Total US Sovereign Debt |
$16 trillion |
Foreign Nation holdings |
$5 trillion |
Intergovernmental holdings |
$4.8 trillion |
US Federal Reserve |
$1.5 trillion |
Remaining |
$4.7 trillion |
Again, this is why clearinghouses (which oversee the derivatives markets)
are now allowing Gold as collateral: they know that eventually sovereign bonds
will be worth less or even worthless. And they want access to their clients’

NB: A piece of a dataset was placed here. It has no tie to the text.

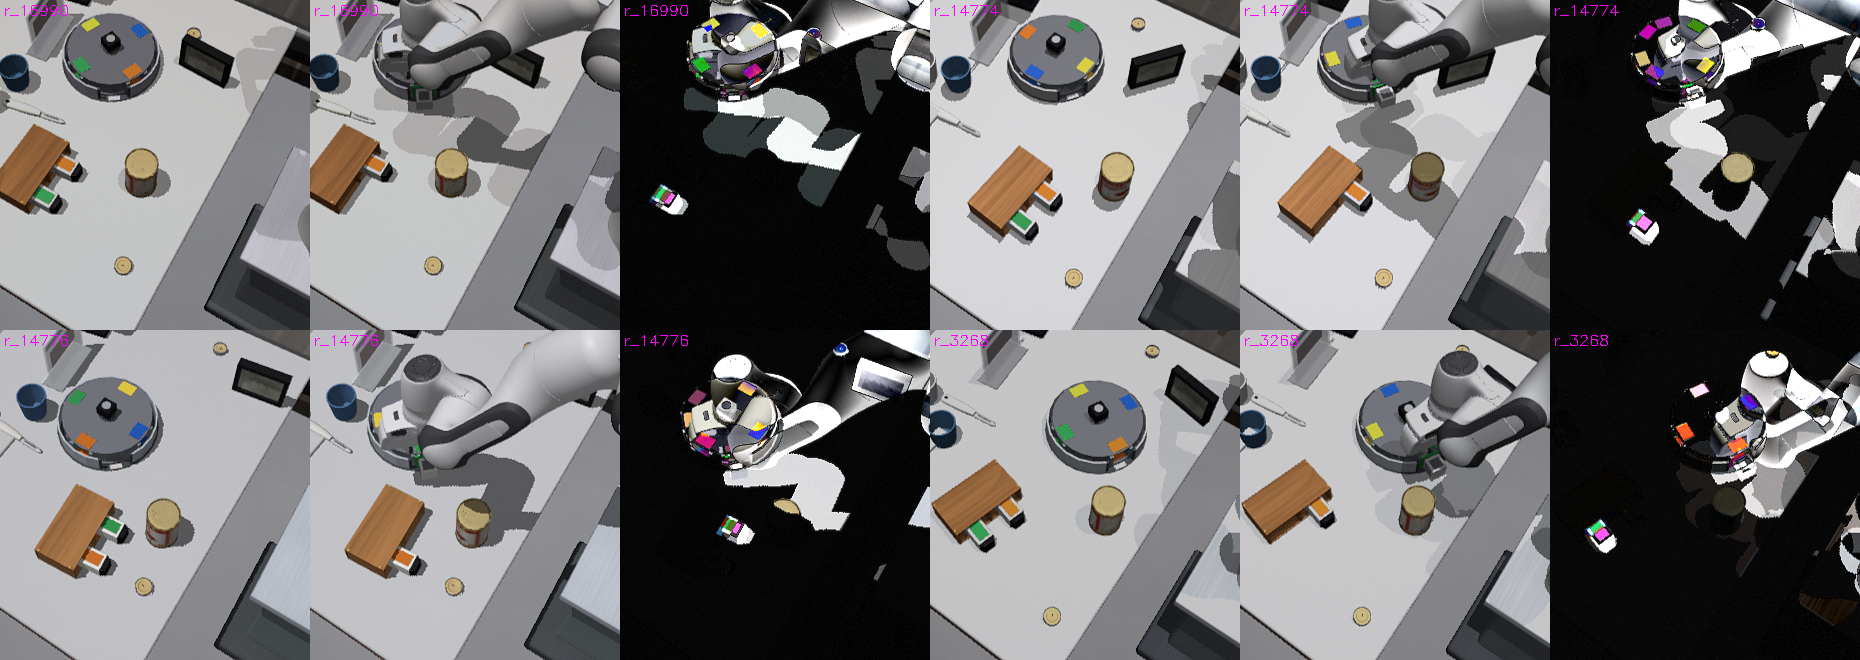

Gold for when this happens.
With that in mind, the countries that will ultimately be considered safe
havens when the BIG collapse starts are those with the largest Gold reserves.
Country |
Gold Holdings |
% of Foreign Reserves in Gold |
The US |
8,133 tonnes |
75.1% |
Germany |
3,395 tonnes |
71.9% |
Italy |
2,451 tonnes |
71.3% |
France |
2,435 tonnes |
71.6% |
China |
1,054 tonnes |
1.6% |
Switzerland |
1,040 tonnes |
14.2% |
Russia |
918 tonnes |
9.2% |
Japan |
765 tonnes |
3.1% |
Netherlands |
612 tonnes |
60.2% |
India |
557 tonnes |
9.8% |
I’m not going to get into the issue of whether this Gold exists still
(many commentators claim that Central Banks have in fact sold much of this) as
I have no way of proving it. The key issue is that the financial elite are now
trying to get their hands on Gold as collateral because they realize that
sovereign paper based collateral from the EU will soon be worth much less or
even worthless.
It is no coincidence that Germany floated the idea of accepting other EU
nation’s Gold in exchanged for bailouts back in May 2012 when Europe
teetered on the brink of collapse:
Europe’s debtors must pawn their gold for Eurobond Redemption
Southern Europe’s debtor states must pledge their gold reserves and
national treasure as collateral under a €2.3 trillion stabilisation plan
gaining momentum in Germany.
The German scheme — known as the European Redemption Pact — offers a form
of “Eurobonds Lite” that can be squared with the German constitution and breaks
the political logjam. It is a highly creative way out of the debt crisis, but
is not a soft option for Italy, Spain, Portugal, and other states in trouble.
It’s also not coincidental that Germany is performing an audit of its
Gold holdings today, either.
Bundesbank Says NY Fed to Help Meet Gold Audit Request
The Bundesbank said the Federal Reserve Bank of New York will help it
meet auditing requirements related to its gold reserves that were demanded by
Germany’s Audit Court.
“We have been in discussions with the Federal Reserve Bank of New York
about the Bundesbank’s holdings of gold,” the Bundesbank said yesterday in a
letter to the German parliament’s budget committee. “The discussions have been
fruitful and the Federal Reserve has expressed a commitment to work with the
Bundesbank to explore ways to address the audit observations, consistent with
its own security and control processes and logistical constraints.”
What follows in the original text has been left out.